No matter how pure the tequila, it still contains ethanol, and ethanol is the component that causes harm. The World Health Organization states plainly that health risks increase in a dose-dependent manner: the more you drink and the more often you drink, the greater the danger. Risks rise exponentially with the amount consumed in a single sitting, which is particularly relevant to tequila given how often it’s consumed as shots.

The WHO also notes that defining a universally safe level of alcohol consumption is essentially impossible, because any amount carries some degree of short-term and long-term risk. Alcohol is linked to several types of cancer, liver disease, cardiovascular problems, and mental health effects. These risks apply equally whether the alcohol comes from tequila, wine, beer, or any other source.

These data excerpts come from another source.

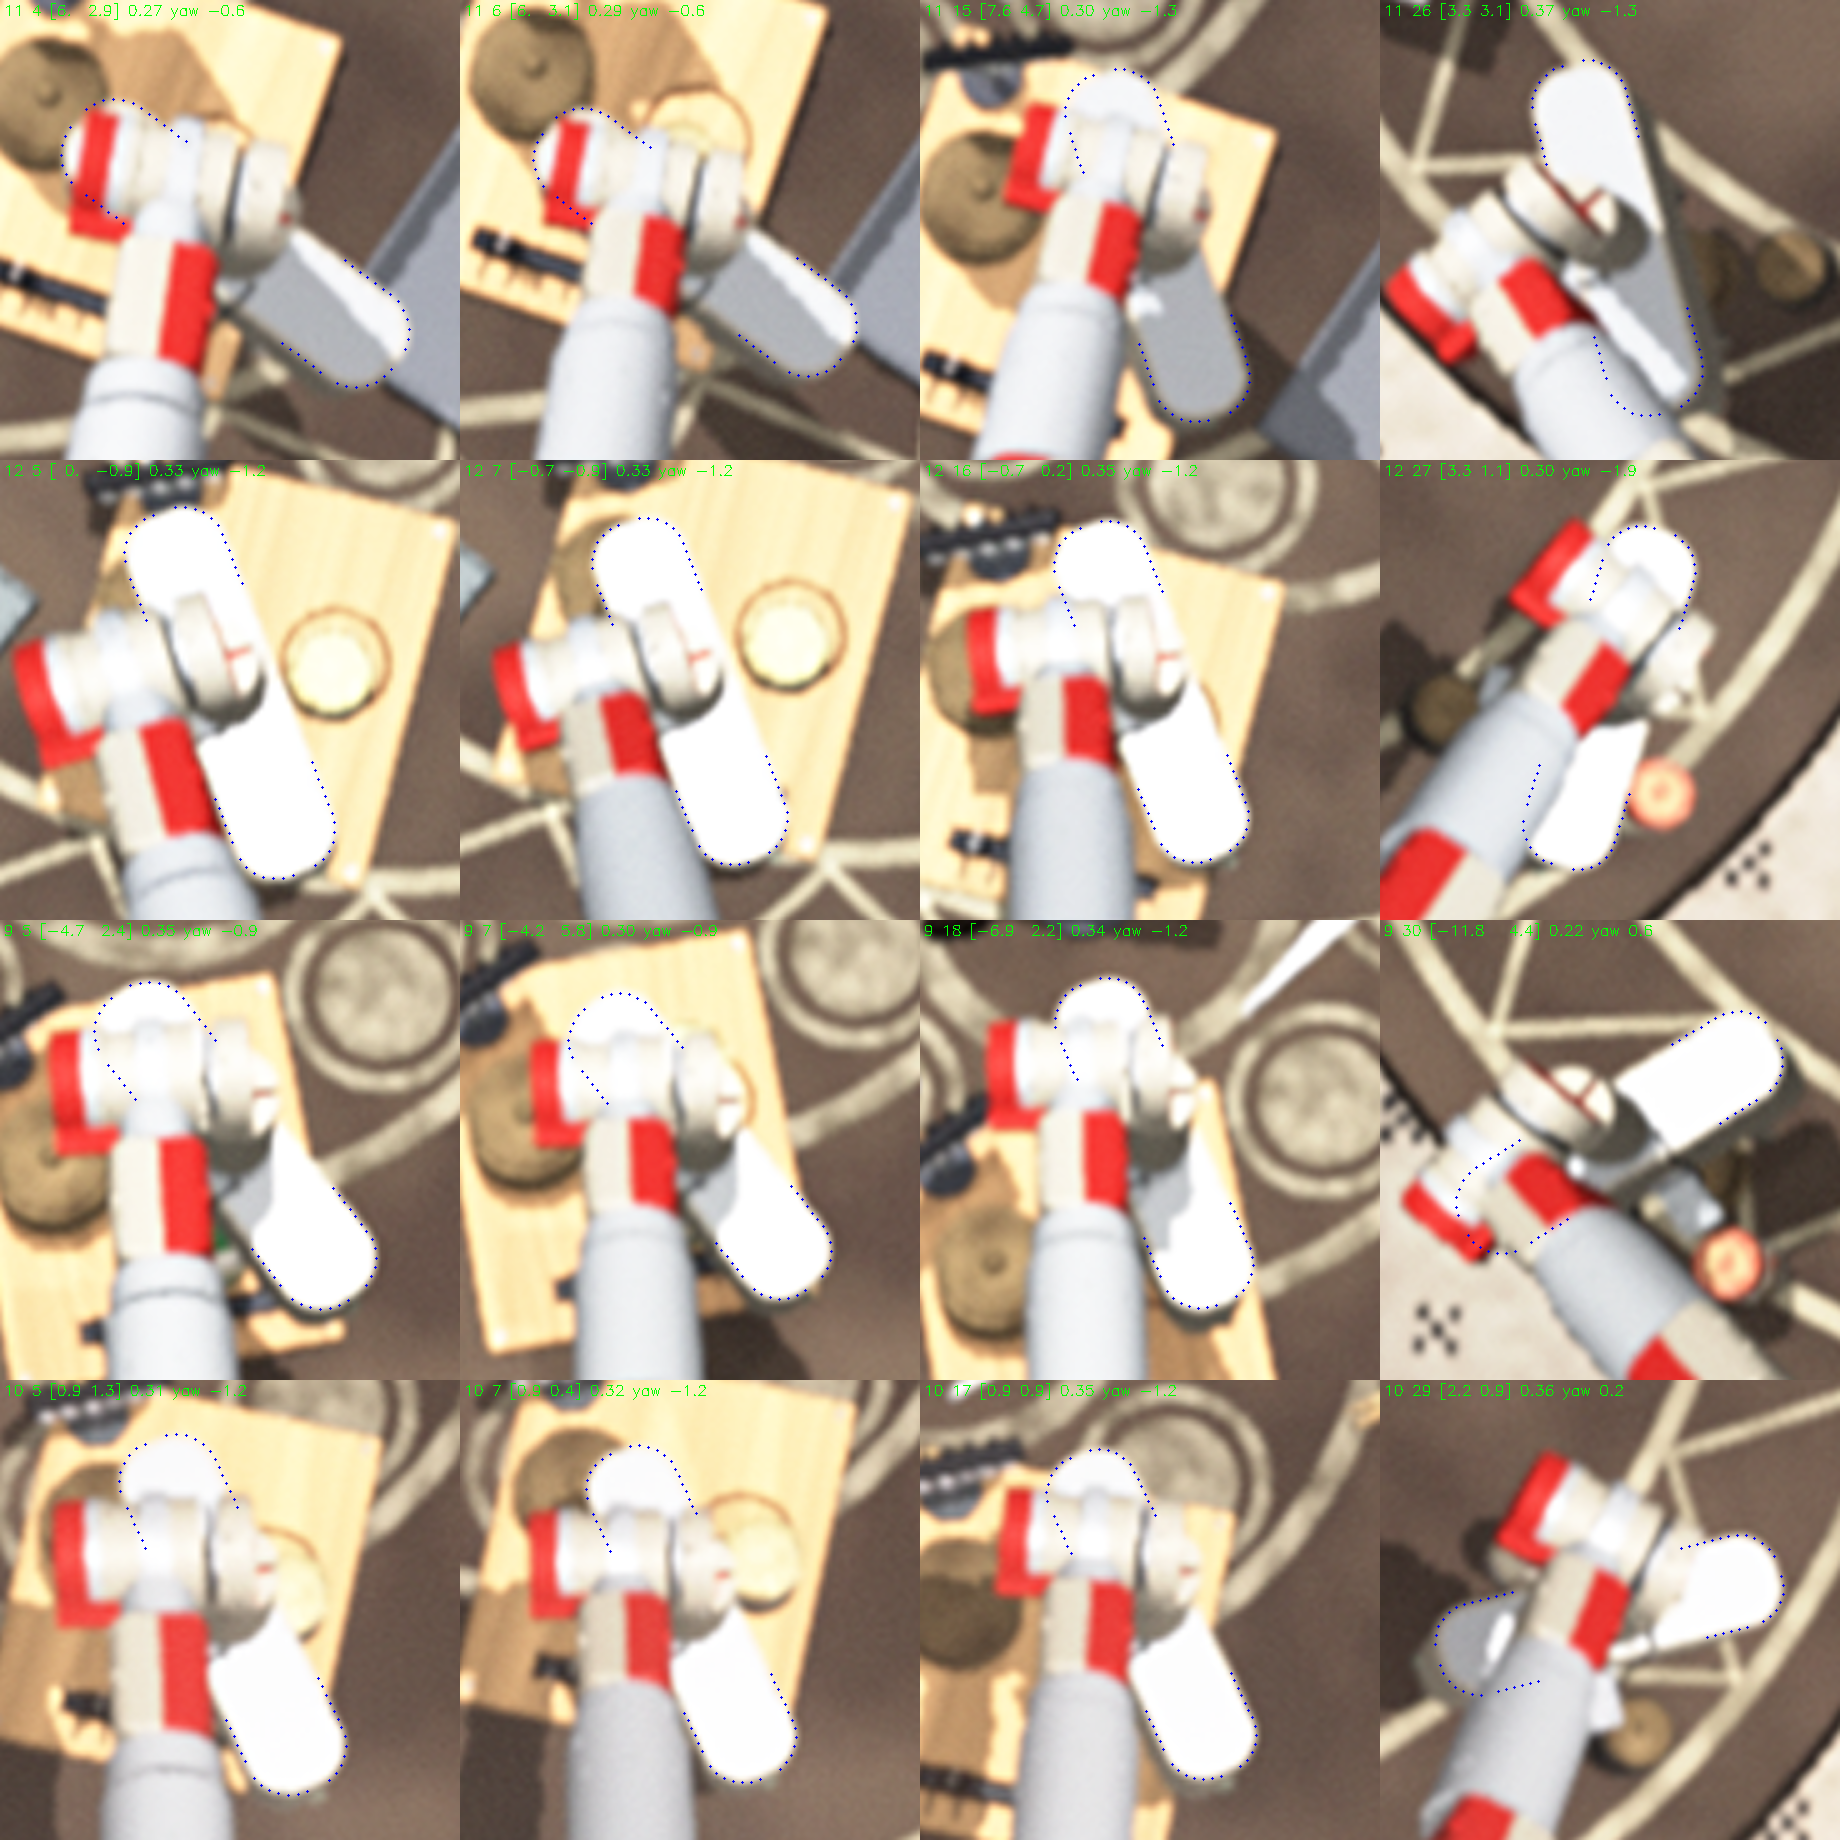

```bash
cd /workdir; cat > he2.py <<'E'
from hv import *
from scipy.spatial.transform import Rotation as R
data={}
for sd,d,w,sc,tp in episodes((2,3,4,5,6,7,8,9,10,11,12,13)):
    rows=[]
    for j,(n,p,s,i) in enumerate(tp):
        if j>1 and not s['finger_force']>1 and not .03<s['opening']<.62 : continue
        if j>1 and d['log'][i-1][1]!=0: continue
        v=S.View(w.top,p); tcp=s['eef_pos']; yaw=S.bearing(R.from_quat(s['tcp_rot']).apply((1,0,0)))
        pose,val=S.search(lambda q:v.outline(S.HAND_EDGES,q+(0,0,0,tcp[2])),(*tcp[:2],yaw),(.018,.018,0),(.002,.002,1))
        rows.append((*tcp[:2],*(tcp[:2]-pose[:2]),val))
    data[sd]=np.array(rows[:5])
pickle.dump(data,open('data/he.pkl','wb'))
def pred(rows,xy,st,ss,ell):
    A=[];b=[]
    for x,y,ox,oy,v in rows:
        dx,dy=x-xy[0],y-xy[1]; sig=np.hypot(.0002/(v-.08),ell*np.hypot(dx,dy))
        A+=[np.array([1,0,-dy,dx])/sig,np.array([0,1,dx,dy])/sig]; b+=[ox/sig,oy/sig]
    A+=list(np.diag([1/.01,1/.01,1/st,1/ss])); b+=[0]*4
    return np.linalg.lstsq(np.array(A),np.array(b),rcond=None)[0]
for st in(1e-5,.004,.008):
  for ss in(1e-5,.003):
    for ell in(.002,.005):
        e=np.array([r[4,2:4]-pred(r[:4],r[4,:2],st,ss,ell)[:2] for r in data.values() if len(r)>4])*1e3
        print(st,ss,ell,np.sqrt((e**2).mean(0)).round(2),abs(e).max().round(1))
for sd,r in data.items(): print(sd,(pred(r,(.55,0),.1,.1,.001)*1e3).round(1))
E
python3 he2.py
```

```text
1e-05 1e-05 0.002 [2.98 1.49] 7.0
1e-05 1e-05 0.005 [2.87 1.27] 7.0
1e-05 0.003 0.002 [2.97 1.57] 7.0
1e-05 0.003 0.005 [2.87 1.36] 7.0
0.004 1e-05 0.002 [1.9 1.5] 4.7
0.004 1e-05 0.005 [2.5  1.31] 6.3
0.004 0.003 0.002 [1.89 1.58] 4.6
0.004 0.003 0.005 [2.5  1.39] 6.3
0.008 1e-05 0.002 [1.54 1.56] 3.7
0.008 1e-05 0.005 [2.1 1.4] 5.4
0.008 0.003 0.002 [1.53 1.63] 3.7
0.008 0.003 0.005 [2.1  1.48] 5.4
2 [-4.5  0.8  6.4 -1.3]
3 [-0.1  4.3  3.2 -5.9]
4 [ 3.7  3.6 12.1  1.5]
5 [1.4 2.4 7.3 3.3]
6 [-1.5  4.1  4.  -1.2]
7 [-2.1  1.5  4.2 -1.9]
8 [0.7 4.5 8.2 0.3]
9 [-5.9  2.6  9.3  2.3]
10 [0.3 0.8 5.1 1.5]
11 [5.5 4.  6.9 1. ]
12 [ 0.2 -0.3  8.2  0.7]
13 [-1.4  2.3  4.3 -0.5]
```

The Bottom Line on Tequila and Health

The pattern behind most tequila health claims follows a predictable formula: researchers study a compound found in the agave plant, that compound shows benefits in animal studies, and then headlines attribute those benefits to the finished spirit. But the distillation process strips out the very compounds that made the research promising. Drinking tequila does not deliver agavins, prebiotics, or bone-building fructans to your body. It delivers ethanol, water, and trace flavor compounds.

If you enjoy tequila in moderation, choosing 100% agave and drinking it straight (rather than in sugary margaritas) is the least harmful way to go about it. But framing any alcoholic drink as “good for you” requires ignoring what the science consistently shows about alcohol itself.